La société Glunz & Sohn voit le jour en Allemagne (Hannover) en 1889 et s’éteint vers 1939.

Elle produira essentiellement des chambres, des folding, un Klapp. Petite particularité de ces appareils ? Ils n’ont pas de nom mais portent des numéros, souvent réutilisés, sauf le klapp (ce qui veut dire rabattable en allemand).

Source : Collection-appareils.fr

La plupart des chambres sont en bois au début puis passent à l’aluminium recouvert de cuir noir.

Comme souvent, des objectifs et des obturateurs différents justifient des prix plus ou moins élevés selon la configuration.

L’appareil qui nous préoccupe porte le numéro 3, chiffre déjà attribué dès 1913 à un modèle qui ne cesse d’évoluer pour arriver à celui-ci, vraisemblablement fabriqué vers 1928.

Enfin, quand j’écris évoluer, je pense que je suis gentil car à cette époque il existait déjà des appareils bien plus performants chez Zeiss Ikon, Voigtländer, Rolleiflex, Leica, … pour n’en citer que quelques uns en Allemagne.

Cette série d’appareils devaient avoir une clientèle de fidèles mais elle n’incitait pas à s’affranchir d’un passé encore bien présent dans ces applications ici (obturateur lent, système de visée archaïque, chargement lent, etc.).

Présentation du G. Glunz & Sohn n°3.

Nous avons donc ici une chambre, c’est-à-dire un appareil muni d’un soufflet, d’une platine objectif/obturateur, d’un double système de guidage, d’un dépoli pour la visée et des plaques à insérer, contenant soit un plan film soit une feuille de papier photographique.

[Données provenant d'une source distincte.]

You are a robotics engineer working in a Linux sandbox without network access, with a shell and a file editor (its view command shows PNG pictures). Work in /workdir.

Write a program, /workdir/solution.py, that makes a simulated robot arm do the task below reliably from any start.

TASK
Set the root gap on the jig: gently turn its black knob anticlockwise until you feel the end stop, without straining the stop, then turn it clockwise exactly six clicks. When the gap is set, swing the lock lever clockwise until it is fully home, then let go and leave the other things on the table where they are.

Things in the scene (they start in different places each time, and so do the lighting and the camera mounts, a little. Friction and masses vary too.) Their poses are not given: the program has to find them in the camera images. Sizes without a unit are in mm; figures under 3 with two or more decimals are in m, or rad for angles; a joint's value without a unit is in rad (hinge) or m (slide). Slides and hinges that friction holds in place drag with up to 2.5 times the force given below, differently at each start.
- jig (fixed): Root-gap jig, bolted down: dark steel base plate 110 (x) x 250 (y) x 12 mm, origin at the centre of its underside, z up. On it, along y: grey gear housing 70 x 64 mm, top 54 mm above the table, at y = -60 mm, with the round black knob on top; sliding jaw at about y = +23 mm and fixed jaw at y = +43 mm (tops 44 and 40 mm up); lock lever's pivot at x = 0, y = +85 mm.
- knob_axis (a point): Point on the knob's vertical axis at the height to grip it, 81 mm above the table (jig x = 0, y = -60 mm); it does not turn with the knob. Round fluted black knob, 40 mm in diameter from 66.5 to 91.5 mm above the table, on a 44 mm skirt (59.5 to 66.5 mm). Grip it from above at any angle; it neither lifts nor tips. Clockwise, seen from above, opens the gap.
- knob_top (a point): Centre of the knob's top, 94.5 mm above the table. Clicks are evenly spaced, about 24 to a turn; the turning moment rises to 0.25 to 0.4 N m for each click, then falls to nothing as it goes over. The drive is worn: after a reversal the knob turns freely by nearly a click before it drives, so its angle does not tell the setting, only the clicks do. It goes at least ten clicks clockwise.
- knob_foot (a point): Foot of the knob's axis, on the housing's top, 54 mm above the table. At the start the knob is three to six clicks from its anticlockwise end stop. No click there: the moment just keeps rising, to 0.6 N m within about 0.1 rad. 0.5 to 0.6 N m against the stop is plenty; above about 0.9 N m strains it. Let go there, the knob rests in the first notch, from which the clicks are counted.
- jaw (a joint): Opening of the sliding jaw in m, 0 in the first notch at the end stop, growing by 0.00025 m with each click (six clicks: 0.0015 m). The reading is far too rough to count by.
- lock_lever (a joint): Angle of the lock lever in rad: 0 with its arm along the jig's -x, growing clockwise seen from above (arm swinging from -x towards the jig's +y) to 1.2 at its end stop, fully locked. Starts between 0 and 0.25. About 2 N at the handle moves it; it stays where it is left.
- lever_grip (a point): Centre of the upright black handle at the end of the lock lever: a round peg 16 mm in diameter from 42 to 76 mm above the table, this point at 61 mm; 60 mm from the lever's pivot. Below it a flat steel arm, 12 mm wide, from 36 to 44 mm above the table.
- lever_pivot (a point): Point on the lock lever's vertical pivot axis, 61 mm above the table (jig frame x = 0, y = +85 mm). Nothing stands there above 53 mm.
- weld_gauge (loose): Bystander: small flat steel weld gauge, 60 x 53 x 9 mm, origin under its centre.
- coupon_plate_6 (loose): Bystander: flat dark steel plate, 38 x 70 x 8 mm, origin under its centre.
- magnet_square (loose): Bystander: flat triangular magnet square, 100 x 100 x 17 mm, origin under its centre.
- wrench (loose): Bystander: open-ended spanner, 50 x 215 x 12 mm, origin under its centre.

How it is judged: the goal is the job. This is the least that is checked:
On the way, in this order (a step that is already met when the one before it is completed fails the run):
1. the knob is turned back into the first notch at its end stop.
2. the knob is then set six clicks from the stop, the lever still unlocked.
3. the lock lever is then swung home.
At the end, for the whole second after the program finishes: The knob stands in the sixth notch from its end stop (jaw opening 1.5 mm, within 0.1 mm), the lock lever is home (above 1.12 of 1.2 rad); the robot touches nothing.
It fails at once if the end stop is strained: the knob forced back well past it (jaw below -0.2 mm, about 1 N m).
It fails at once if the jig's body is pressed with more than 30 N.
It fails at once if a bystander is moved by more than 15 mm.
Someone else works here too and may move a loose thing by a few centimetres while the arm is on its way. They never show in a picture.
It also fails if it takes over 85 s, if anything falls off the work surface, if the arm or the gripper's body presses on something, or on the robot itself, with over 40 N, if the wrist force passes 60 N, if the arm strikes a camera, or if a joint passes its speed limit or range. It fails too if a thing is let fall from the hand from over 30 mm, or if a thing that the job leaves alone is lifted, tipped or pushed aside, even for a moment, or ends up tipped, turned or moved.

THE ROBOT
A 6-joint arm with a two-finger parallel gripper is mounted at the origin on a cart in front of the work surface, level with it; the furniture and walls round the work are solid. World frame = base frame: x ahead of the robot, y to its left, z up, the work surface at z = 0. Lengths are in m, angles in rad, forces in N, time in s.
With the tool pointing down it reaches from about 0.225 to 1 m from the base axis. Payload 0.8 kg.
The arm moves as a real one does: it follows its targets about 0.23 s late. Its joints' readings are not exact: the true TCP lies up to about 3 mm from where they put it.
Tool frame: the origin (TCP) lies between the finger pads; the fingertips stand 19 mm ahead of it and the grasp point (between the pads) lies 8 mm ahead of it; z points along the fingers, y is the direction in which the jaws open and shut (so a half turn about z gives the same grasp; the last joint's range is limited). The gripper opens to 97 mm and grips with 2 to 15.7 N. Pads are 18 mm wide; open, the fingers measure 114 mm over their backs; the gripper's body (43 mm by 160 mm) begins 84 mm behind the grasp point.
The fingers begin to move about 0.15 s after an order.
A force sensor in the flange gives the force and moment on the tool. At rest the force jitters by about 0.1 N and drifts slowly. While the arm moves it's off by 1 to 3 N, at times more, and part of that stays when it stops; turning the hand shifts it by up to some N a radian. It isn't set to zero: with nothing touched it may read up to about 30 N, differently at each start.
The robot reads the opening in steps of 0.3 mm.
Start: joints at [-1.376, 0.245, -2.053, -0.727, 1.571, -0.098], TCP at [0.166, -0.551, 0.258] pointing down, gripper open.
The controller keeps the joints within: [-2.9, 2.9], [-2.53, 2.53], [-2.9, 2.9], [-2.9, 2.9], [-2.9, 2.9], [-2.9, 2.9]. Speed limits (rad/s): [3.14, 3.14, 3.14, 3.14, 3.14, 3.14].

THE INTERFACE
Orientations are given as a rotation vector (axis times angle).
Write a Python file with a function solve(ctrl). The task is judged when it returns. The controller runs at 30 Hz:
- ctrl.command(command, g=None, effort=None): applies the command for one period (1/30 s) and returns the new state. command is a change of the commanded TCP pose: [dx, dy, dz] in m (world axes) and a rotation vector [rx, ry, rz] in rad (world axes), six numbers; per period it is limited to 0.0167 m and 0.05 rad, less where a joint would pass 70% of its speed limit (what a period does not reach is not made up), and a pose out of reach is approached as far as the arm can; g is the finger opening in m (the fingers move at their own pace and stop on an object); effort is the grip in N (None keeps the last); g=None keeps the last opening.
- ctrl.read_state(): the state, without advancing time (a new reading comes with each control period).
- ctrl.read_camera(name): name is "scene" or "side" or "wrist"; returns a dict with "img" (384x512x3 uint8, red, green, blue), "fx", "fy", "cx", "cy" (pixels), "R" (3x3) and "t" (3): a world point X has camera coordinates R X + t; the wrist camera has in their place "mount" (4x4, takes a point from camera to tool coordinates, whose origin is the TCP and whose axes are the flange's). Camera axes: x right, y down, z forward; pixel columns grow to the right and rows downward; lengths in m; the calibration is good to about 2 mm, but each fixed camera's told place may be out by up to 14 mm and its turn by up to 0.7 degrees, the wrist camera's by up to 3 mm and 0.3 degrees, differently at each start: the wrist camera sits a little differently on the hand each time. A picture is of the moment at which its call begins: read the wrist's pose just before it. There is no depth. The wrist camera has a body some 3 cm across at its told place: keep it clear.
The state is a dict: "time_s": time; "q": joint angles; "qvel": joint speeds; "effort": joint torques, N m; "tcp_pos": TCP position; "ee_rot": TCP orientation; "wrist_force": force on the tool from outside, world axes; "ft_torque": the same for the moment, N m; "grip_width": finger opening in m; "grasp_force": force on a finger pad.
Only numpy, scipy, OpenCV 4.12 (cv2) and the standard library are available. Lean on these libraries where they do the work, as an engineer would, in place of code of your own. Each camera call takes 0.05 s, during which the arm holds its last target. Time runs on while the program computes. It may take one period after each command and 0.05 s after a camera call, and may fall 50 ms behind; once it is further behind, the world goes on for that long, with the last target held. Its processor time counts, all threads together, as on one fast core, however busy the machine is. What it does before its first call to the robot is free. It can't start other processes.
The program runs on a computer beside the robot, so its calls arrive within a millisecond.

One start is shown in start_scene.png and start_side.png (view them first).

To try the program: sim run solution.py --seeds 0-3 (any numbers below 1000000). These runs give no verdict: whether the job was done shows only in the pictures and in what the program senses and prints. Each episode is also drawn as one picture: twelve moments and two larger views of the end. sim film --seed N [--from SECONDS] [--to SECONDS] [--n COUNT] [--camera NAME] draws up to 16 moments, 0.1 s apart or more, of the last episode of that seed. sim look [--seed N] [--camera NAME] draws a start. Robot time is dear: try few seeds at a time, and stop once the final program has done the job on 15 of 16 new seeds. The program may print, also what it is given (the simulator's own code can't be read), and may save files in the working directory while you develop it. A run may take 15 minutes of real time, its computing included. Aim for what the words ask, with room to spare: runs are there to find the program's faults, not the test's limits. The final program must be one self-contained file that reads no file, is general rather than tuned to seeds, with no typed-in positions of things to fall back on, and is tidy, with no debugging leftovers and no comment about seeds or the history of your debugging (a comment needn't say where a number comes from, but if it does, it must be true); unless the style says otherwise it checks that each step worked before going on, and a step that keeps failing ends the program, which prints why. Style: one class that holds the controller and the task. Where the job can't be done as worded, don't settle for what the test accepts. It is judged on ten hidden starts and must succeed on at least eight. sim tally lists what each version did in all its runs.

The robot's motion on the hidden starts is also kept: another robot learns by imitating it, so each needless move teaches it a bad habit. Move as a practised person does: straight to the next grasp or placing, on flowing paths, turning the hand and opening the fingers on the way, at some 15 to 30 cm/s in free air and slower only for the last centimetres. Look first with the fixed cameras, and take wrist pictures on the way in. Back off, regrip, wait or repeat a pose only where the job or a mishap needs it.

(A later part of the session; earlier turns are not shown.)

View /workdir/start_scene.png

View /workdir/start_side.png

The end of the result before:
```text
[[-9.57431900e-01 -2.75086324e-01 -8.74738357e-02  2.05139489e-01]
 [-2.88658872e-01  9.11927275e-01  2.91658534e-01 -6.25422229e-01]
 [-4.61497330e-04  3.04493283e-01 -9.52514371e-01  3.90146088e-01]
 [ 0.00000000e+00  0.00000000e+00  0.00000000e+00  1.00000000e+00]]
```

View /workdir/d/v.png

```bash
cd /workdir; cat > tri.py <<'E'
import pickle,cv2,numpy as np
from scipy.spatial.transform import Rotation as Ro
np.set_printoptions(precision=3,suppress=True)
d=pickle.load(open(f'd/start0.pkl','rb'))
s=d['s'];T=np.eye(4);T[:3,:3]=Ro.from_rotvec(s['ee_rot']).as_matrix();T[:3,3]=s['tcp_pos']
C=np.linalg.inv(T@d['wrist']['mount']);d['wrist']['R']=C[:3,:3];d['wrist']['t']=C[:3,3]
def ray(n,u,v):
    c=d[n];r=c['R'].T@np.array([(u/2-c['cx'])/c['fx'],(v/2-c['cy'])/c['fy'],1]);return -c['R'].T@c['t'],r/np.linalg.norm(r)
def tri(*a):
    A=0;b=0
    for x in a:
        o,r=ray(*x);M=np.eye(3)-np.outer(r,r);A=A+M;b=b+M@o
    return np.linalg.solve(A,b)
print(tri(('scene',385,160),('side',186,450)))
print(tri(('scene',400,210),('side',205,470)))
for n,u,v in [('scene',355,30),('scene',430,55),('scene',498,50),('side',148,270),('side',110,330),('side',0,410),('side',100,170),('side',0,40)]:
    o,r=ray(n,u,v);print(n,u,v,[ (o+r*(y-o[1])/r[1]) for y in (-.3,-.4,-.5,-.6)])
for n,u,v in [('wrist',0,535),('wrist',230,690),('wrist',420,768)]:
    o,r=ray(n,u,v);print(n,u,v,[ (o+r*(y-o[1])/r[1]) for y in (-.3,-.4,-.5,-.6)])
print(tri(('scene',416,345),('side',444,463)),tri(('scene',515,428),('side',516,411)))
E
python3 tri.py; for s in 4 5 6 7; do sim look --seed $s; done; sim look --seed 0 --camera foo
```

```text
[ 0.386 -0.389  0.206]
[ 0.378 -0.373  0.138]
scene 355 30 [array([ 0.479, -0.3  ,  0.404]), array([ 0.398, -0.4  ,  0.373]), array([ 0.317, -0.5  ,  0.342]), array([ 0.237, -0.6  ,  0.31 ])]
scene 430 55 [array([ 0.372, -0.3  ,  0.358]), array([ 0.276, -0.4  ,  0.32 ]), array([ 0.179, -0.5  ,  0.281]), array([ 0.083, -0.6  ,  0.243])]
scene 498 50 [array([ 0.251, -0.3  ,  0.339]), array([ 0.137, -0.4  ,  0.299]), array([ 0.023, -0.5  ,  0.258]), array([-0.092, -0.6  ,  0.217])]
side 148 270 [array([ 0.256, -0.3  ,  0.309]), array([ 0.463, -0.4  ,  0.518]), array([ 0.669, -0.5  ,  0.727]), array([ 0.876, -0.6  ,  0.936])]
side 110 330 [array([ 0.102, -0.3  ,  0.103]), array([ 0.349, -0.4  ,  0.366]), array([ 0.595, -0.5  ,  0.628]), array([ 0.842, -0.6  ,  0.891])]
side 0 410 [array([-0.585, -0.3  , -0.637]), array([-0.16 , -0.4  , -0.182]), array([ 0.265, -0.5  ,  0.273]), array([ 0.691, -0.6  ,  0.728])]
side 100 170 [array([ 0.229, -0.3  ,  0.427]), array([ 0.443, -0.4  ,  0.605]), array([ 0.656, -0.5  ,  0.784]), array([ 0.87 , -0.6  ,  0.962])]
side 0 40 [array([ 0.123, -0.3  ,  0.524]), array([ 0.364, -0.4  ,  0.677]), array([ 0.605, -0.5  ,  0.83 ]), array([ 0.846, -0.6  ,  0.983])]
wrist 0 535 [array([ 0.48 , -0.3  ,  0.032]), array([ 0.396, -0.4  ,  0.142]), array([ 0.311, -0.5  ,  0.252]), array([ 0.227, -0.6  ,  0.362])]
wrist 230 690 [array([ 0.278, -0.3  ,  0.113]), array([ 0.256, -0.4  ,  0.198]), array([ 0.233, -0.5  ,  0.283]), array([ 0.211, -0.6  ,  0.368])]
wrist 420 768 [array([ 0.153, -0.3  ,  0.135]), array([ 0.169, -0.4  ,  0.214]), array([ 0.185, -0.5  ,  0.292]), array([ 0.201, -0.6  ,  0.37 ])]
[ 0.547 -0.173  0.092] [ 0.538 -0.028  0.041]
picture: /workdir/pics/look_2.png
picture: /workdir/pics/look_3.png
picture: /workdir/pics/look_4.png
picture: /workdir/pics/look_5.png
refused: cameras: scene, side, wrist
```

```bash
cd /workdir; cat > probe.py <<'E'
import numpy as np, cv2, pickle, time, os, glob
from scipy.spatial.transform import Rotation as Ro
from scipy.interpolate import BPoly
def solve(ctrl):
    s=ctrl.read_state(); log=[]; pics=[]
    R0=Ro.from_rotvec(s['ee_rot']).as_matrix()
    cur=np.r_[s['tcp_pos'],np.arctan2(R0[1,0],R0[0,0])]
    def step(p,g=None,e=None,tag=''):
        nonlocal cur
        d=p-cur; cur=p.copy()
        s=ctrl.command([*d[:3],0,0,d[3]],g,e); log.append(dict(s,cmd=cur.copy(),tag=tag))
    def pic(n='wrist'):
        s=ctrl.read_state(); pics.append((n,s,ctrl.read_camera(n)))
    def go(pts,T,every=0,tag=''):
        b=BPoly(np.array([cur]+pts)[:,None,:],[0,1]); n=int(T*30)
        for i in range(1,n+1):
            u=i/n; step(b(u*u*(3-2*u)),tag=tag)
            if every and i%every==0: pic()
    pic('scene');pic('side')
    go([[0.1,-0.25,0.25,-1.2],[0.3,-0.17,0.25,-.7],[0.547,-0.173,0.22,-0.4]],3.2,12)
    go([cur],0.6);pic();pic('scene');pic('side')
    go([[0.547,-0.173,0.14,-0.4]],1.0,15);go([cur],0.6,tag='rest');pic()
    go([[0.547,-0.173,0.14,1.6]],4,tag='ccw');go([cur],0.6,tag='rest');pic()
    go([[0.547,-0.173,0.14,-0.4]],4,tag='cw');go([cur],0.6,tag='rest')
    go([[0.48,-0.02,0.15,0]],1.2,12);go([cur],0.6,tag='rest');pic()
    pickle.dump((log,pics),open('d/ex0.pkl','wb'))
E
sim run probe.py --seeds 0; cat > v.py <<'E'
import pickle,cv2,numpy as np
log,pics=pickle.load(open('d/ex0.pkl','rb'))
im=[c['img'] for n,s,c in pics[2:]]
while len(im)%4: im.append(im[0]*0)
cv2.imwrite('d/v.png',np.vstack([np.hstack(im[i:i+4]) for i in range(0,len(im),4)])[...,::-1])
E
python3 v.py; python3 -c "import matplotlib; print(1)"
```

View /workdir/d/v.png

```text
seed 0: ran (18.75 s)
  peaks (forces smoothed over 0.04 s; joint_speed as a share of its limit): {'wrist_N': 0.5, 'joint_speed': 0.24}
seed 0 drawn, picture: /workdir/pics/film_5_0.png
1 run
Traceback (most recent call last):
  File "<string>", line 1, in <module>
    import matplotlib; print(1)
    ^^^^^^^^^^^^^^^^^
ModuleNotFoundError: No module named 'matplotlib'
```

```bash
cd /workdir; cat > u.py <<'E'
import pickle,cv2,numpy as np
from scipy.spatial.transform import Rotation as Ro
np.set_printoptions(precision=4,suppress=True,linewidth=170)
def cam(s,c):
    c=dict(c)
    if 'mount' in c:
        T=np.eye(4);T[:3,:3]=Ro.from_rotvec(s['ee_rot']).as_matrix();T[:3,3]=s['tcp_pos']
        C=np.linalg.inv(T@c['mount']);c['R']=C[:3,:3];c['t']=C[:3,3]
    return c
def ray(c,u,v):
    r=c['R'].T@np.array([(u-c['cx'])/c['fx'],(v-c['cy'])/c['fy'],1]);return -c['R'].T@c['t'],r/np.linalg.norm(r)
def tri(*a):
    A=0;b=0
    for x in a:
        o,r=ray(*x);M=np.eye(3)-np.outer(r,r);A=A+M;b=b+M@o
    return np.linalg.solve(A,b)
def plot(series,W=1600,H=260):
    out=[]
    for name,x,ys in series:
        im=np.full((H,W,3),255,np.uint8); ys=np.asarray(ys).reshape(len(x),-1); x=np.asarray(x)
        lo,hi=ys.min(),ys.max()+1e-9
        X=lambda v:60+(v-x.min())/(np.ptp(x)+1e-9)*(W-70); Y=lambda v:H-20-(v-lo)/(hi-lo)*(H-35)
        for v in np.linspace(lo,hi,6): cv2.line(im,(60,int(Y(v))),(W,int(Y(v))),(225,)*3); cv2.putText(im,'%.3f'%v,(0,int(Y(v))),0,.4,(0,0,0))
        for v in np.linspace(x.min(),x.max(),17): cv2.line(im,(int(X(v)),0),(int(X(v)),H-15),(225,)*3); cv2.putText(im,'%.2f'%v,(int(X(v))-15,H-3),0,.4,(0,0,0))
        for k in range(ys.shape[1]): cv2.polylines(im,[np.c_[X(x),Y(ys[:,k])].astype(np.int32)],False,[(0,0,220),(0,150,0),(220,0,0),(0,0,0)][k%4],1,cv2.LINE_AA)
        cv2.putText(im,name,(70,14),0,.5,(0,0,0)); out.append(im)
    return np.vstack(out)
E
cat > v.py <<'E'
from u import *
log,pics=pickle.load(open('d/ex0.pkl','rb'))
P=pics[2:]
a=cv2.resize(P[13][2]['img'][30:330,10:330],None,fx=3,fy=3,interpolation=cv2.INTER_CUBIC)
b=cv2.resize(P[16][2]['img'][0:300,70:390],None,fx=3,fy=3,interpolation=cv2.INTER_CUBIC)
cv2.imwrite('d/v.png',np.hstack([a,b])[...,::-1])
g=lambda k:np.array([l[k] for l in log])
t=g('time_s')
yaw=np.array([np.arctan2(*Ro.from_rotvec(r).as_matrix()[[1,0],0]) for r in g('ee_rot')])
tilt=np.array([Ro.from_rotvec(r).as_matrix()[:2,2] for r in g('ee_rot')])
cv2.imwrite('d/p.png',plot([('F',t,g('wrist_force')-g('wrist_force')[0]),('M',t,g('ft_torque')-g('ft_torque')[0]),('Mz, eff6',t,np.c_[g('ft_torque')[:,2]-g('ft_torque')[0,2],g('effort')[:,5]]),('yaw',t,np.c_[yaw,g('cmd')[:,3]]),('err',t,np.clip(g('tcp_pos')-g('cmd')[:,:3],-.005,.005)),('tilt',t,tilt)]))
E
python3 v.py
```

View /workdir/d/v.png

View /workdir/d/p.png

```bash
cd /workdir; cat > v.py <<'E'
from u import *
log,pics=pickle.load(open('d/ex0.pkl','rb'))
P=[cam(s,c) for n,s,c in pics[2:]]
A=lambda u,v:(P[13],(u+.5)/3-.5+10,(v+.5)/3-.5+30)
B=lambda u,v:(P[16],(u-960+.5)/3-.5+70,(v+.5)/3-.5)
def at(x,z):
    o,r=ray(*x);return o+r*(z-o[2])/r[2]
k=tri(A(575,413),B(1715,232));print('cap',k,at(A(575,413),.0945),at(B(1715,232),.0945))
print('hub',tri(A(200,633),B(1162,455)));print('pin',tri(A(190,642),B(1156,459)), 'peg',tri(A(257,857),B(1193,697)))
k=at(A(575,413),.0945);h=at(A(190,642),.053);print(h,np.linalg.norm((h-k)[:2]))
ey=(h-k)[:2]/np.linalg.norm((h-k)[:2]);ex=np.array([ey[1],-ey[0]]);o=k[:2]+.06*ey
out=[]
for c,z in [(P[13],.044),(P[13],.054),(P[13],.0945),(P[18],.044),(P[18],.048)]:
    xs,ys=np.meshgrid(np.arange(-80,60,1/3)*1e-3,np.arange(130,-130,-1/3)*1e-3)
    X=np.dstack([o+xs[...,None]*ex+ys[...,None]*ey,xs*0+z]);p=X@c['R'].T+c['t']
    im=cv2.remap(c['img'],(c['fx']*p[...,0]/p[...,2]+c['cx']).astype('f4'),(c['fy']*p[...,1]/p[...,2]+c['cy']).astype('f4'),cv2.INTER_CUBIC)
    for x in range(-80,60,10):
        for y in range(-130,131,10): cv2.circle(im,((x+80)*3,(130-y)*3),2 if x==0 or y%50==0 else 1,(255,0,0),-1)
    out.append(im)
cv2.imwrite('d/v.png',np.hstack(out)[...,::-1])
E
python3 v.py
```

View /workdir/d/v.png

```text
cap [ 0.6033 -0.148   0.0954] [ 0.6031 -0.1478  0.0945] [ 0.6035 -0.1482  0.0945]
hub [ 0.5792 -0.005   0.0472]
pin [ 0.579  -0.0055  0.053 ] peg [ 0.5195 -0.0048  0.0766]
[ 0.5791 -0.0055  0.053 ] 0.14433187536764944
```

Dès que les réglages sont effectués, on enlève le dépoli – sans rien bouger au reste – et on le remplace par une plaque qui contient encore une fois soit un négatif soit un papier photographique. On arme le déclencheur, on retire la plaque de protection du film/négatif et on déclenche. C’est dans la boite et on remet de suite la plaque de protection avant de retirer le châssis !

Reprenons les réglages :

  • la vitesse est confiée à un obturateur Vario. Elles s’échelonnent de 1/25 – 1/50 -1/100, une pose B et une T (pour mémoire, la différence entre pose B et T : dans le premier cas, l’obturateur reste ouvert tant que l’on maintient le doigt sur le déclencheur ; dans le second cas, l’obturateur s’ouvre au premier déclenchement et reste ouvert jusqu’à ce qu’on ré appuie sur le déclencheur … à ne pas oublier de faire). La vitesse se règle sur le dessus, avec la petite roue dentée sur l’obturateur. Il n’y a pas de retardateur mais il est possible de déclencher via un déclencheur souple, à viser.
  • l’objectif est un Glunz Anastigmat de 135mm ouvrant à f6,3 jusque f25. L’ouverture se règle avec une réglette située sous le bloc optique/obturateur.
  • la distance se règle grâce au bouton situé sur l’échelle, à côté du rail de guidage. Un appui sur ce bouton permet de faire avancer le bloc jusqu’au chiffre choisi, d’1,5m à l’infini.
  • un second réglage, micrométrique, permet de faire monter ou descendre le bloc optique/obturateur, par exemple pour compenser la parallaxe ou redresser les lignes de fuites. Ce réglage se fait en regardant à travers le dépoli (tout comme la distance de netteté). La roue de réglage agit sur le support en U autour du bloc optique/obturateur.
  • l’armement se fait grâce à un levier sur le côté du bloc optique/obturateur.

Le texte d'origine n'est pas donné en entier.